Pelo prazer de ler e compartilhar este texto, muito bem escrito, de autoria da editora, escritora, jornalista e tradutora, Rosa Freire d´Aguiar, publicado neste domingo no seu perfil no Facebook.
"Foi um choque, um tiro de canhão, uma declaração de guerra -- as metáforas eram muitas para o que aconteceu há exatamente um ano na França. Dia 14 de março de 2020 foi um sábado. Ligo às 20h o jornal da tv e lá está o primeiro-ministro de cara fechada, quase trágica. Ele anuncia: ´Hoje, à meia-noite em ponto, todos os lugares que recebem público e não são indispensáveis à vida do país deverão fechar as portas. É urgente´.
Urgente foi pouco! Das oito até meia-noite, os 60 mil bares e restaurantes da França tiveram de fechar, e também as boates, os cinemas, os teatros. Quatro horas para dar cabo da comida que esperavam servir até de madrugada em jantares e esticadas -- foi um tal de distribuir bandejas de ostras fresquinhas aos passantes!! -- esvaziar o freezer com o que estragava, rever os estoques, empilhar cadeiras, guardar tudo. Sabia-se lá até quando. Até nova ordem, diziam na tv.
Em casa, eu esperava amigos para jantar, comeríamos bem mais tarde. Pois sim! Planos desfeitos. Eles não teriam como voltar para casa. Melhor nem arriscar a vinda.
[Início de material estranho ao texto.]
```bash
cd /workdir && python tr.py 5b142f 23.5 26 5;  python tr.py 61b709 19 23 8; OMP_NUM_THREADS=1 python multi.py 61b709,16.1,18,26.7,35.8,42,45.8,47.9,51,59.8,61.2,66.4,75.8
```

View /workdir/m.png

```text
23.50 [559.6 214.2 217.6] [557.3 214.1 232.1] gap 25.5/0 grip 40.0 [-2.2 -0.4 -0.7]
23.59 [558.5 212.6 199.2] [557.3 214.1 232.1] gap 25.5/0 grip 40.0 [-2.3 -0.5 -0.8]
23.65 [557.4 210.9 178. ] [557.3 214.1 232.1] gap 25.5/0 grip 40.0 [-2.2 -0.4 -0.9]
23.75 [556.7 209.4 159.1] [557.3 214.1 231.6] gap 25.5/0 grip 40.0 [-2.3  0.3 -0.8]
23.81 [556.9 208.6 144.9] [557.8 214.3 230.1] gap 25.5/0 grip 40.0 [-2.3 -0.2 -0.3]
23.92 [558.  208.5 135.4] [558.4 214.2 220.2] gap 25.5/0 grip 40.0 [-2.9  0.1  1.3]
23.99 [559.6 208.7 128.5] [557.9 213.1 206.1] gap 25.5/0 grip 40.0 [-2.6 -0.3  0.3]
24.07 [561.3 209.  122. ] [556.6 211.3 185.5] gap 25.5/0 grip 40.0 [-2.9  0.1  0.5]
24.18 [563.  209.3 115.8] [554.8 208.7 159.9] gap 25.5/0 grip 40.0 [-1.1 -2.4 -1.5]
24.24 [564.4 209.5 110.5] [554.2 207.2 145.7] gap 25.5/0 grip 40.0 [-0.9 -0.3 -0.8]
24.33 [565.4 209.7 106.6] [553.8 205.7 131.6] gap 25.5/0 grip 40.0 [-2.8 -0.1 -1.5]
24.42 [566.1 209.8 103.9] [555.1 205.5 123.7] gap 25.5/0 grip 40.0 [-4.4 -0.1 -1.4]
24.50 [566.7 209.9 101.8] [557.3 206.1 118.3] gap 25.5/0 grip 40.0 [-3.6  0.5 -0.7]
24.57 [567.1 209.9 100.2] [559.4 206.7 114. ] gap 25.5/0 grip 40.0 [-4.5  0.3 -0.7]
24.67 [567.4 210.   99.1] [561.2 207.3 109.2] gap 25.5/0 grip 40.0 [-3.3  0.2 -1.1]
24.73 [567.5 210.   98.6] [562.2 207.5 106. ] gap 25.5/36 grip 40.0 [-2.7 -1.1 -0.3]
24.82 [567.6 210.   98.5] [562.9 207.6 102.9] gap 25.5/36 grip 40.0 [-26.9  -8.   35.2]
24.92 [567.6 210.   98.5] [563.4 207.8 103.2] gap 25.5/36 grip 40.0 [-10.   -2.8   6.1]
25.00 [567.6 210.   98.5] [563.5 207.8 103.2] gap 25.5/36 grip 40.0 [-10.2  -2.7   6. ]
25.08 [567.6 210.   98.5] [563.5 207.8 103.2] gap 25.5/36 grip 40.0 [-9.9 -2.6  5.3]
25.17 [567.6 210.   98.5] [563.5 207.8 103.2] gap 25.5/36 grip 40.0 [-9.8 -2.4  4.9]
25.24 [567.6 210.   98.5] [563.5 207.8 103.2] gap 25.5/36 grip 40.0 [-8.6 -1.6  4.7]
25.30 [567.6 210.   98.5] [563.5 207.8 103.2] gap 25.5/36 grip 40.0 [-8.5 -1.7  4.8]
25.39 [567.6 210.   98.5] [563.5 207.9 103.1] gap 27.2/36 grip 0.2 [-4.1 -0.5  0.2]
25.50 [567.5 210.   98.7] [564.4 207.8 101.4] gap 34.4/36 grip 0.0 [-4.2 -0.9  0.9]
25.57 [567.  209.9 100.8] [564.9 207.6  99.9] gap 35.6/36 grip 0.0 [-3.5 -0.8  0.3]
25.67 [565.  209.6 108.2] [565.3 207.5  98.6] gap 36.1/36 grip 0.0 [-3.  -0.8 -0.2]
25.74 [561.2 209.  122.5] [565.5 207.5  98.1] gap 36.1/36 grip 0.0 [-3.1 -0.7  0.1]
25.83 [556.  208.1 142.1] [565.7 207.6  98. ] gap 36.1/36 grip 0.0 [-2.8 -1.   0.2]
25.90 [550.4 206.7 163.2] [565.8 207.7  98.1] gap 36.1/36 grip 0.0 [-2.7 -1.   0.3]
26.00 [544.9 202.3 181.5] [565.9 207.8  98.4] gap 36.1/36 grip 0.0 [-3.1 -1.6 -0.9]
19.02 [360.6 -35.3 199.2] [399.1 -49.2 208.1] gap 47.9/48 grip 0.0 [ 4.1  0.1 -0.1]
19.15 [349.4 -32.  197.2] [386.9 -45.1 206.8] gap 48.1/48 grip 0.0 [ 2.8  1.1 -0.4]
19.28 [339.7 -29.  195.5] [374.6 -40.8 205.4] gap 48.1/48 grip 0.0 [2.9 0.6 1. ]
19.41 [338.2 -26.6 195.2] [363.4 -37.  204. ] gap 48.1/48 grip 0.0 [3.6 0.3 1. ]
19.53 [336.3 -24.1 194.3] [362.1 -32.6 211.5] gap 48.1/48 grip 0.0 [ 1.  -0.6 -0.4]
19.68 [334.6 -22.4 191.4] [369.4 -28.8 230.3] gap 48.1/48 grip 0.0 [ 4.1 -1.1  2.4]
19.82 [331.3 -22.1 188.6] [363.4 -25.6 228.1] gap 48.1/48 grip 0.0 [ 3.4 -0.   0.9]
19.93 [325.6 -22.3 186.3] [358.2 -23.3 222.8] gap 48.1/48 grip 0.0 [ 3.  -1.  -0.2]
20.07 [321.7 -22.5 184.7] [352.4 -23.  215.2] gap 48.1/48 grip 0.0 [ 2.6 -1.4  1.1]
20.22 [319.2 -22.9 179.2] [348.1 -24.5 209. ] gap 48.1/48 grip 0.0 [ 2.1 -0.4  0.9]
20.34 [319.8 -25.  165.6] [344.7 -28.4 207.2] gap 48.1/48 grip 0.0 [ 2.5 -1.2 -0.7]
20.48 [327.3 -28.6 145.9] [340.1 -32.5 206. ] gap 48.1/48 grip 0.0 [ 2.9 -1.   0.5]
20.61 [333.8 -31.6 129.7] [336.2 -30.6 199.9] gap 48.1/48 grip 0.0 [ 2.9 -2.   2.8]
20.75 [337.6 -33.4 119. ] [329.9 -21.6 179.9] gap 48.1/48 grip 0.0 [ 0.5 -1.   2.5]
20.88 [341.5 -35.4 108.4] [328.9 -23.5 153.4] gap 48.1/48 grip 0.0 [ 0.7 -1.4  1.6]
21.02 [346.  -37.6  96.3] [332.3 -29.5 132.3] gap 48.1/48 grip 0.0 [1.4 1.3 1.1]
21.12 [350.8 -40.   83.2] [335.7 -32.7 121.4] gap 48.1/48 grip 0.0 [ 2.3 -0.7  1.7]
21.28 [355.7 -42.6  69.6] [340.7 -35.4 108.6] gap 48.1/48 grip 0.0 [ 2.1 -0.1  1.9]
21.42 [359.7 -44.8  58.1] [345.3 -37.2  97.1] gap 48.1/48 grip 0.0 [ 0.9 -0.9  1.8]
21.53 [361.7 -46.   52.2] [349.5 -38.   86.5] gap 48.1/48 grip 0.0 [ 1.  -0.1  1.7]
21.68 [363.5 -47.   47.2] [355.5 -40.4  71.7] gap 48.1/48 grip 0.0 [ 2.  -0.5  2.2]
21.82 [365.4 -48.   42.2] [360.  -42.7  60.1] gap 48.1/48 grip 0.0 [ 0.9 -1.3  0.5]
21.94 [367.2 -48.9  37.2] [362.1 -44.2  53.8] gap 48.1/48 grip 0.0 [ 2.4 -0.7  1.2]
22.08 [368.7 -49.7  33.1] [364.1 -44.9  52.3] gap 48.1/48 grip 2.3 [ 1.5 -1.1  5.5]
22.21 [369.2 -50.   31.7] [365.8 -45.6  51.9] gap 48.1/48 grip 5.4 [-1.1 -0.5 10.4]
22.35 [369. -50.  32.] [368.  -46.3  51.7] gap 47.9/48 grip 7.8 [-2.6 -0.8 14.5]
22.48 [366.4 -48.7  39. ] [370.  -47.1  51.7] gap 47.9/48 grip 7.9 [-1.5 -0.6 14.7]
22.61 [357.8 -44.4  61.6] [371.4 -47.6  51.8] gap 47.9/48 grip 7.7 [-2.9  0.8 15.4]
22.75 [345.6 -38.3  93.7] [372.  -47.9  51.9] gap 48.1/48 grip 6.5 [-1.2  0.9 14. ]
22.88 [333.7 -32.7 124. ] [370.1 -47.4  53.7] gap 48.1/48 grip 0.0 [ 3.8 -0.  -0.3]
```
Na segunda-feira, dia 16, veio o mais drástico: o discurso de Macron, para anunciar que o país ia entrar em guerra contra o coronavírus (ainda não se dizia covid-19) e que ia começar o primeiro e mais estrito confinamento do país. E que durou mais e dois meses. Com as ruas às moscas, ou melhor, aos patinhos, às gralhas, aos javalis, às cabras: com o confinamento dos humanos, a bicharada saiu para dar uma voltinha. Casamentos foram adiados, alguns para sempre, todas as igrejas, sinagogas, mesquitas fecharam. Quem podia (e também quem não podia), passou a trabalhar em casa. Do jardim de infância às universidades, a poderosa máquina educacional francesa parou de funcionar. E foram chegando os grandes recursos sanitários, máscaras, luvas, álcool gel. Com eles, os grandes recursos financeiros. Não havia dia que não se anunciasse um novo plano emergencial, uma nova ajuda a quem ia ficar sem trabalhar, era bilhão de euros pra cá e para lá. Algo como 300 bi de euros, repassados por um governo de direita mas que implantou um programa de socorro digno da social-democracia de seus primórdios.
No dia seguinte do discurso de Macron, dia 17 ao meio-dia, a França parou. Pela primeira vez.
Há exatamente um ano, naquele 14 de março, houve 13 mortes e 838 casos confirmados de covid. O balanço desde os primeiros casos surgidos semanas antes era de 4500 casos, sendo 91 mortais. Hoje, um ano depois, há 20 mil pessoas em hospitais se tratando de covid -- total em baixa desde a semana passada -- e 4100 em UTI's -- total em alta. De ontem para hoje morreram 140 pessoas. Mas em um ano, foram mais de 90 mil franceses. A campanha de vacinação segue em ritmo lento, embora 8 por cento da população já tenha sido vacinada.
Como diz a brilhante escritora Maria Valeria Rezende, a gente não sabe se o tempo, nesse ano, parou ou disparou."